Cartels controlling the prices of specific food items have emerged in recent years. The commerce ministry, because of the continuous spike in prices of many essential commodities for the past few months, on some occasions in the recent past fixed the prices of cooking oils and sugar. Usually, the refiners and big importers of edible oils and sugar send proposals to the commerce ministry with a request to hike the prices of these two items while citing the reasons.
But the entire exercise involving the price revision is misleading and aimed at hoodwinking poor consumers. No food item is sold by traders at government-fixed prices. The consumers have to pay far more than the fixed rates. Besides, every time the prices either of edible oils or sugar go up at the retailers' level before proposals reach the ministry. The refiners and large importers allegedly have a hand in such a hike.
A case in point is the prevailing prices of sugar. The government, in response to a request from the Bangladesh Sugar Refiners Association (BSRA), had raised the prices of loose sugar to Tk 104 and packet sugar to Tk 109 only recently. Until last week, the consumers were required to pay Tk 118 and Tk 130 for a kg of loose sugar and packet sugar respectively. With the BSRA submitting a fresh proposal to increase the prices of sugar between Tk21 and Tk 26 in one go, the sweetener has already become costlier than the hike proposed by the BSRA on the eve of the Eid festival.

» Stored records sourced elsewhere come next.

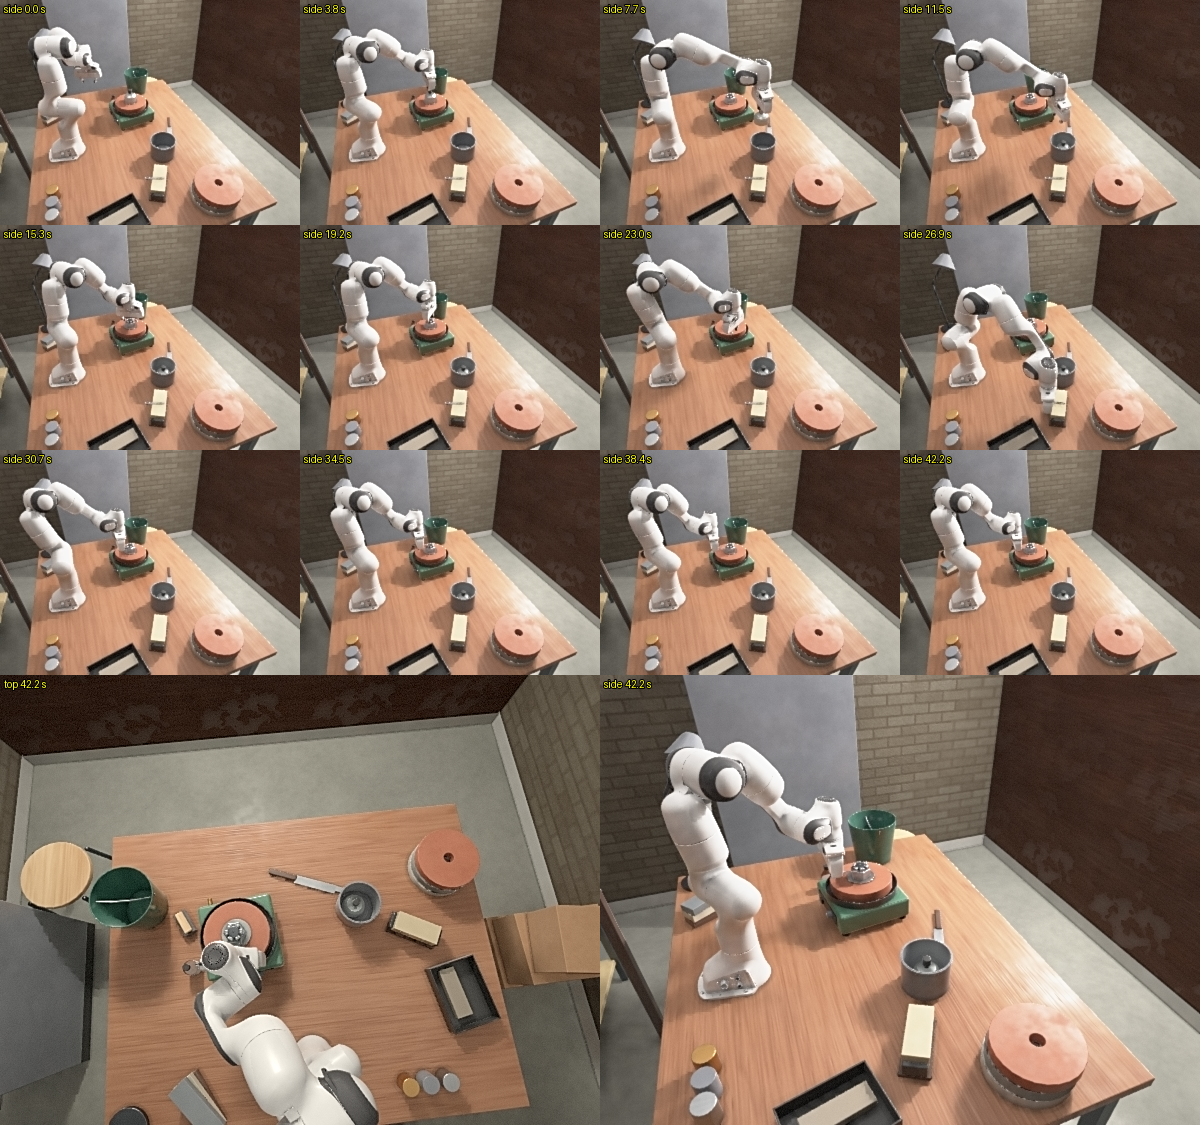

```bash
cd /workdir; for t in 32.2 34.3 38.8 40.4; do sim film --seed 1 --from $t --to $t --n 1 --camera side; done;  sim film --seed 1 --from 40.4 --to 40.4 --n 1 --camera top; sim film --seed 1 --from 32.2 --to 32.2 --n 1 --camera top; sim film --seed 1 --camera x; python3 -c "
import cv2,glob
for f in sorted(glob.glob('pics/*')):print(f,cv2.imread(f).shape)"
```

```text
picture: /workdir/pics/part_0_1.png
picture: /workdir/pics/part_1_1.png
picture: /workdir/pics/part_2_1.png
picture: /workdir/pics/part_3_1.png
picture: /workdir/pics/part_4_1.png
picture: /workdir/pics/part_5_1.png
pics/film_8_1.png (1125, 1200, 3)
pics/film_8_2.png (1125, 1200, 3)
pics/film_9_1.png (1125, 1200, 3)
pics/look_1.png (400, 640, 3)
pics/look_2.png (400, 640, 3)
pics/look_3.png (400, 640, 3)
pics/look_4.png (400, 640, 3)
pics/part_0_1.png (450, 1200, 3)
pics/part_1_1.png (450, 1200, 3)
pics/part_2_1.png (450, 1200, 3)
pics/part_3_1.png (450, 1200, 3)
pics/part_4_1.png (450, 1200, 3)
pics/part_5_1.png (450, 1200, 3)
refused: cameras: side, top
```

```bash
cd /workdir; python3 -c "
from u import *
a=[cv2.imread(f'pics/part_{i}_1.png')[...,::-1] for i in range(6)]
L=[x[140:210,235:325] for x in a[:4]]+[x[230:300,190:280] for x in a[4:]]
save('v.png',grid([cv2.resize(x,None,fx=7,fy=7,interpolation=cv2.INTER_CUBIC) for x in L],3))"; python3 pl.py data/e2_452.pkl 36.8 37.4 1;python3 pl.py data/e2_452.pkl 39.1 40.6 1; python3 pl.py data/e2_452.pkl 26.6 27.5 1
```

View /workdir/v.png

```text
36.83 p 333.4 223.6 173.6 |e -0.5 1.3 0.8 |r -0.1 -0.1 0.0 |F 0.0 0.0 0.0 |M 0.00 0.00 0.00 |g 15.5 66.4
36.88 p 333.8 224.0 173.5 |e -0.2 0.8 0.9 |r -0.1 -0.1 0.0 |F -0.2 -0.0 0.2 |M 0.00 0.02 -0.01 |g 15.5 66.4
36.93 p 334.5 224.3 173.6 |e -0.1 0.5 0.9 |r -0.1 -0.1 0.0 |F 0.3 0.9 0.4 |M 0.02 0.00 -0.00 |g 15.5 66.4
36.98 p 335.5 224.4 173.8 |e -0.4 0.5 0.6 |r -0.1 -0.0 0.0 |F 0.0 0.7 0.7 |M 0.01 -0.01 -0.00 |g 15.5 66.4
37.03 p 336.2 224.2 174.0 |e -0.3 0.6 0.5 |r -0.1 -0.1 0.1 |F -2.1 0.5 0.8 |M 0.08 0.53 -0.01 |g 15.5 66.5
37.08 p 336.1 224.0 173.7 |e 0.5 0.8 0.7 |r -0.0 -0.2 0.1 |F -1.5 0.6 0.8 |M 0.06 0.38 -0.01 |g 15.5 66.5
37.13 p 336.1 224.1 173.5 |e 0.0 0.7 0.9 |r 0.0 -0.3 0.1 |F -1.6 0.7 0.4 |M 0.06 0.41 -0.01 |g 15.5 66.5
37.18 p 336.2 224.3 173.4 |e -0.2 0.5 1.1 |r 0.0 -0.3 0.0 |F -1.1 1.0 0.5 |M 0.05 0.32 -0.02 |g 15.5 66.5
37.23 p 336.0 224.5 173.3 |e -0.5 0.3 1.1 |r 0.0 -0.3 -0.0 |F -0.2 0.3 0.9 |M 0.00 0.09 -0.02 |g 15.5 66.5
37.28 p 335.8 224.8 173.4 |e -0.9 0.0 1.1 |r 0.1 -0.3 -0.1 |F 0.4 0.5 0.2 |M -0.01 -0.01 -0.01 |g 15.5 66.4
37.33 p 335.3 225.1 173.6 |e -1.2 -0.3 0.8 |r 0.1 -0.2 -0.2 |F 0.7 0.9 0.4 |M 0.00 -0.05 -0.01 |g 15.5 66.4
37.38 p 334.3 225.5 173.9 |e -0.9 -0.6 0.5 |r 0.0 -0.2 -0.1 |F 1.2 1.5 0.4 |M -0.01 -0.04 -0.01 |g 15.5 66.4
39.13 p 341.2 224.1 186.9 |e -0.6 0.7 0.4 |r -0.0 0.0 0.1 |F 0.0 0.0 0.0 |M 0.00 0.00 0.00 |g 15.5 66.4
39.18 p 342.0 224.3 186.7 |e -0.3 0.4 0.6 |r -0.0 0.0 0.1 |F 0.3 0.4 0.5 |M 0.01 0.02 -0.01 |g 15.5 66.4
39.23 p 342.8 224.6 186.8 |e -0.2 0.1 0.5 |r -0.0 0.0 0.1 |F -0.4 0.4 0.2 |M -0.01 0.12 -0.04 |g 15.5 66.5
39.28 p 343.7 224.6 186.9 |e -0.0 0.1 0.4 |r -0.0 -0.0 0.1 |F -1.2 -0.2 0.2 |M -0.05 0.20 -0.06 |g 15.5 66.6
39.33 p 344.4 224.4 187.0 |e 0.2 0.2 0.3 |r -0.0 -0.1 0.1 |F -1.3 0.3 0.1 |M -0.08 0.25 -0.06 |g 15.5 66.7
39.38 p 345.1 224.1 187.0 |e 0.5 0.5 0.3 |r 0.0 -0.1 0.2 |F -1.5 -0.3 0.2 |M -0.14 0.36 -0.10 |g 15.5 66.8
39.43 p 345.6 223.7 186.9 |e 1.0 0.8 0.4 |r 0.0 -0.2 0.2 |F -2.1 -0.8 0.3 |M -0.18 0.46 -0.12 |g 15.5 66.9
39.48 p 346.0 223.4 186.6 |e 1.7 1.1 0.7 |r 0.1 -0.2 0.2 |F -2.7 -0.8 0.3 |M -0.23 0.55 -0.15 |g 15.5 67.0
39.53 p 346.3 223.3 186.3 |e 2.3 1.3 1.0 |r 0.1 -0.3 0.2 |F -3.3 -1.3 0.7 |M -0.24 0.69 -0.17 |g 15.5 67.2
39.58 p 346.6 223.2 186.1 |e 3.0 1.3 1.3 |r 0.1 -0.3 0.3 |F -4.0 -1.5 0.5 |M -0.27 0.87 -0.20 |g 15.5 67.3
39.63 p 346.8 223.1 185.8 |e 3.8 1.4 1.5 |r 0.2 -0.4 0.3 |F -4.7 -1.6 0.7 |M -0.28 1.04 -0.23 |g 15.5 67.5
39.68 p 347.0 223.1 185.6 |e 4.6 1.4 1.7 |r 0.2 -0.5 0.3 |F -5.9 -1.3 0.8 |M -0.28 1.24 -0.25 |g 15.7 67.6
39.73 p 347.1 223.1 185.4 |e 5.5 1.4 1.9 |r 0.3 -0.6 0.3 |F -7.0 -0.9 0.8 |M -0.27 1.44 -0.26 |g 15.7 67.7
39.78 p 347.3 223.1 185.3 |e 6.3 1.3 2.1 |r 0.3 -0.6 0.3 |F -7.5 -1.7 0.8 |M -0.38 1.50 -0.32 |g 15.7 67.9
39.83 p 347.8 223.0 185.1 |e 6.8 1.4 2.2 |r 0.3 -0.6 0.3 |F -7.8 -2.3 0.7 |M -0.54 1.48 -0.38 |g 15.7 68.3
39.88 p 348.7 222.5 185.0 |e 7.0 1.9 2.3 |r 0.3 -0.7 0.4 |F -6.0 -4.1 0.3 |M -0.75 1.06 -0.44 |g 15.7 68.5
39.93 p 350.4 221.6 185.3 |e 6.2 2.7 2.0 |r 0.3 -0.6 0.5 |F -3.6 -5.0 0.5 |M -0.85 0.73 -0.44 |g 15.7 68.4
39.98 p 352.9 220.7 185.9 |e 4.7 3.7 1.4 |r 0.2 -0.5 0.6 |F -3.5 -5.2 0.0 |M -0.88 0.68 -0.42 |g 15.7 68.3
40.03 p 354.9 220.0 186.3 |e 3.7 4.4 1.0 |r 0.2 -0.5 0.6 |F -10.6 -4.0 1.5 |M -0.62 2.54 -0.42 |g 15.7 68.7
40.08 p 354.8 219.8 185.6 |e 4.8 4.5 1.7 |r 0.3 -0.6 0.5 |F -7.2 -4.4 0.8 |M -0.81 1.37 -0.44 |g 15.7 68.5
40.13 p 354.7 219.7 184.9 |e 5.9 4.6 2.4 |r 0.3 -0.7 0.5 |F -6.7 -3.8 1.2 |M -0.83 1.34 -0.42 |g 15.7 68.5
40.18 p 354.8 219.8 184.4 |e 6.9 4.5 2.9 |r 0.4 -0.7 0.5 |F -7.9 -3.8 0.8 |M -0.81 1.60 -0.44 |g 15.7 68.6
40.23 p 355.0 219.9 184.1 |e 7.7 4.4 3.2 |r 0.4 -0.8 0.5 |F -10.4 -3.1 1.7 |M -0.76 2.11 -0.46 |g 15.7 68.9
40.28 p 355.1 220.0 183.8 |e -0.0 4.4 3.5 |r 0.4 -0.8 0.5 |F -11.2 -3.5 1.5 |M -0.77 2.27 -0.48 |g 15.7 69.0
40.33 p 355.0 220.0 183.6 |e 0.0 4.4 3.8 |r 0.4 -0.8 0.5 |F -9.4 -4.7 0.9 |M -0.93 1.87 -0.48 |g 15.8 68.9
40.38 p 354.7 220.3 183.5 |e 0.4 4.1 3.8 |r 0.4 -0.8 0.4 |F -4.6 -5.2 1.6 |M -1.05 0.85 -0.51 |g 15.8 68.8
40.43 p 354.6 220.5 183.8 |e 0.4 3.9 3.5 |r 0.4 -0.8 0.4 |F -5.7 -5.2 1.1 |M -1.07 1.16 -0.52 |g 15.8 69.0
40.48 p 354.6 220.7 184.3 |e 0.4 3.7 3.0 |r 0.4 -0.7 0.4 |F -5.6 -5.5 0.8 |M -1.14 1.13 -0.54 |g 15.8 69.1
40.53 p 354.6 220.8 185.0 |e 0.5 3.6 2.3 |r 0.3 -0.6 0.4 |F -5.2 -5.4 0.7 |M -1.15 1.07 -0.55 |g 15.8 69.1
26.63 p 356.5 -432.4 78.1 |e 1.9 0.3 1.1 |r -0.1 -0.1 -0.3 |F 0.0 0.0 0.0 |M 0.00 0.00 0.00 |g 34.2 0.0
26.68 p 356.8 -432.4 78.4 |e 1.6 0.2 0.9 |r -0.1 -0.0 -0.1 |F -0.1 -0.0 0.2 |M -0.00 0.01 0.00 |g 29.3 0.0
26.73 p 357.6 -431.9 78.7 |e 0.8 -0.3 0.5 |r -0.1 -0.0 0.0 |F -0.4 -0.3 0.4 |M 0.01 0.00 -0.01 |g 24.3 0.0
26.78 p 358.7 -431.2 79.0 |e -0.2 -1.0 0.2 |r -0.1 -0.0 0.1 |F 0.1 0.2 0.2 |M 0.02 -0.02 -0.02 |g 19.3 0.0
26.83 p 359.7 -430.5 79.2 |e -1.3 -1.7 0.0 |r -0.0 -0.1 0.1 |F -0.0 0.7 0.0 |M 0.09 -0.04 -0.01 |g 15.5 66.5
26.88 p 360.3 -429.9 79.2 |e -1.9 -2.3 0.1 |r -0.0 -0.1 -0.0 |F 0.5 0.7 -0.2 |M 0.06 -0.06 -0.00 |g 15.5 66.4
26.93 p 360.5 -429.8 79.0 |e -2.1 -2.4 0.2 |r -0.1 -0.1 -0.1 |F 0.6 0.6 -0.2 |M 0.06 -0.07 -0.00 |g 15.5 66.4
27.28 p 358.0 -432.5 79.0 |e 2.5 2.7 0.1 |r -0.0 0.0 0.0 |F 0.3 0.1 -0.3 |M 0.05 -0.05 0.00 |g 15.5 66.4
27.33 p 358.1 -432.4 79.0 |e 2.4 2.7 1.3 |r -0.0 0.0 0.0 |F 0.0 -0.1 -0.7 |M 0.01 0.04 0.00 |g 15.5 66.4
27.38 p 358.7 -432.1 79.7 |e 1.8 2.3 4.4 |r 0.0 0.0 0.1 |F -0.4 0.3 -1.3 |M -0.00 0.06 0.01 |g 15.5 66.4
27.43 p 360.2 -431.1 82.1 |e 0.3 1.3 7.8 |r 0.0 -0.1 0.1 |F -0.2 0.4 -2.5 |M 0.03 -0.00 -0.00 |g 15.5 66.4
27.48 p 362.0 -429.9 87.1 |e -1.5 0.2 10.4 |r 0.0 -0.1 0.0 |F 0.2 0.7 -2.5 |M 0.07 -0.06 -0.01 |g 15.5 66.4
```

No denying the fact that international prices of sugar have gone up notably -- around USD 60-70 per tonne--- this month over the prices of the item during the January-March period. Yet the international price increase should not prompt the sugar refiners to go for an immediate hike in the prices of the item. Sugar now in their stock was imported at previous market rates. So, they should not punish the consumers by hiking the prices of the commodity.
Consumers and rights groups have raised the issue of unreasonable price hikes by traders time and again but to no avail. What they want is that the traders to behave rationally and fairly while pricing their commodities. The traders here have the propensity to raise prices of imported items almost instantly in the local market if those become costlier in the international market. But they remain nonreactive if the opposite happens. Their explanation is: how can we lower the prices of the items if international prices are high?
The problem is that the government agencies dealing with price issues are too meek and weak to take appropriate and justified actions against errant businesses. Those often take action against small and medium-scale businesses, but consciously overlook the crimes committed by the biggies. What the competition commission has been doing since its inception remains unclear to the consumers. All these entities are designed to safeguard the interests of the consumers. Those need to work seriously to attain that goal.